“Застебнысь, бдя!” (миниатюра)

У нас на институтских военных сборах, что проходили на Рязанщине, в городе Скопин, был старшина-сверхсрочник по фамилии Хрыщенко – этакий плотно сбитый, коренастый хохол с густыми «брежневскими» бровями, маленькими лукавыми глазками, заметным «пивным» пузцом, и характерным малороссийским говором, в котором довольно забавно то проглатывались, то перепутывались некоторые гласные и согласные.

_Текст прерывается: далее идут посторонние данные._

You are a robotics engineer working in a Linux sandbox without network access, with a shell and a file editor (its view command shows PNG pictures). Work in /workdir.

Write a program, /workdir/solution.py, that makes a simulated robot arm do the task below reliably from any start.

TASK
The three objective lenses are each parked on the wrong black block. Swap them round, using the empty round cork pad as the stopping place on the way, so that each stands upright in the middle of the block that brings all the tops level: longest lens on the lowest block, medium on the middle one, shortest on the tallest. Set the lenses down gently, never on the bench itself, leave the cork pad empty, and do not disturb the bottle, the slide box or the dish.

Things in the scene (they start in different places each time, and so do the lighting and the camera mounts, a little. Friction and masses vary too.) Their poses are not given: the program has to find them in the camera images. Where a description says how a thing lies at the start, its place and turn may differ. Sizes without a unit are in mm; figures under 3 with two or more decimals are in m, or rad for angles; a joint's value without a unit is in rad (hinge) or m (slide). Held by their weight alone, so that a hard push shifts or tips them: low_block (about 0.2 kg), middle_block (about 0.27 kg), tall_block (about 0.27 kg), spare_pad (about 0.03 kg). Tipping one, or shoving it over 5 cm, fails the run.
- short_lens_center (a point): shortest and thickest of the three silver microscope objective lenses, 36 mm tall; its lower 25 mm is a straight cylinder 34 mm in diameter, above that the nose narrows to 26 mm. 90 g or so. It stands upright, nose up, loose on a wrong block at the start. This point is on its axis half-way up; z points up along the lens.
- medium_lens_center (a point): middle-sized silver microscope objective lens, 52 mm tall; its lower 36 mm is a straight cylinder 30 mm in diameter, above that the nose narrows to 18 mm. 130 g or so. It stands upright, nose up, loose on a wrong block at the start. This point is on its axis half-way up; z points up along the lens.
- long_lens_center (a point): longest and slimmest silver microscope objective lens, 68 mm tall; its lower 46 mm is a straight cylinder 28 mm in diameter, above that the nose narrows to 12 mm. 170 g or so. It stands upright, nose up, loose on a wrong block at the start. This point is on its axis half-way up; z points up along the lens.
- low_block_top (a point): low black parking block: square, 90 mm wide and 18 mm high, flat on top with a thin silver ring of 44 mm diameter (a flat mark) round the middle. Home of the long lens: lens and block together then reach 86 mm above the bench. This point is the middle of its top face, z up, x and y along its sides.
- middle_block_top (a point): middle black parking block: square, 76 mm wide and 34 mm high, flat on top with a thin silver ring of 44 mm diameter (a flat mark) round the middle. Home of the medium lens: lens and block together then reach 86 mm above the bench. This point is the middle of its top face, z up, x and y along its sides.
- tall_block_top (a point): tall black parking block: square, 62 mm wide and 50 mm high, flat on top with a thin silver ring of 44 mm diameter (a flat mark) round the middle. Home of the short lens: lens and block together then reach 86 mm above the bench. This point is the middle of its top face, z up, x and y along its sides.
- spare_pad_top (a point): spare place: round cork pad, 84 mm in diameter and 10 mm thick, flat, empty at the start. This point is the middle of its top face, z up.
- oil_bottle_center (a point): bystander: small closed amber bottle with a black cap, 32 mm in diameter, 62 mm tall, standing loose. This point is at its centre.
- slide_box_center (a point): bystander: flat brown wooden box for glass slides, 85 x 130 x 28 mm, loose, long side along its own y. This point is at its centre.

Был Хрыщенко, как и многие его земляки, ревностно-образцовым служакой, с одним, довольно безобидным, но выделявшим его из общей армейской массы бзиком: когда на ежедневном построении он замечал, что у кого-то из курсантов на гимнастёрке не застёгнута верхняя пуговица, то сразу же начинал багроветь лицом и шеей, каменеть скулами и , приблизившись-подавшись вперёд к этому, по его хрыщенковскому твёрдому убеждению, отпетому разгильдяю и злостному нарушителю воинской дисциплины, трагическим шёпотом произносил: «Тварышш курсант! Застебнысь, бдя!». Мы воспринимали это его «застебнысь, бдя!» как чудачество умственно ограниченного службиста ( да и на самом деле: расстёгнутый воротничок – подумаешь, какой страшный проступок), а вот он считал иначе: расстраивался глубоко и искренне, словно видел перед собой чуть ли не обвиняемого в раскрытии государственной тайны. Внешнее выражение этого расстройства полностью соответствовало внутреннему: и скорбный голос, и сурово опущенные уголки мясистых губ, и моментально прорезавшаяся межбровная складка – всё это был настольно прочувствованно, настолько переживаемо, что «МХАТ отдыхает», а сам Константин Константинович Станиславский машет руками: «Верю! Верю! Верю!».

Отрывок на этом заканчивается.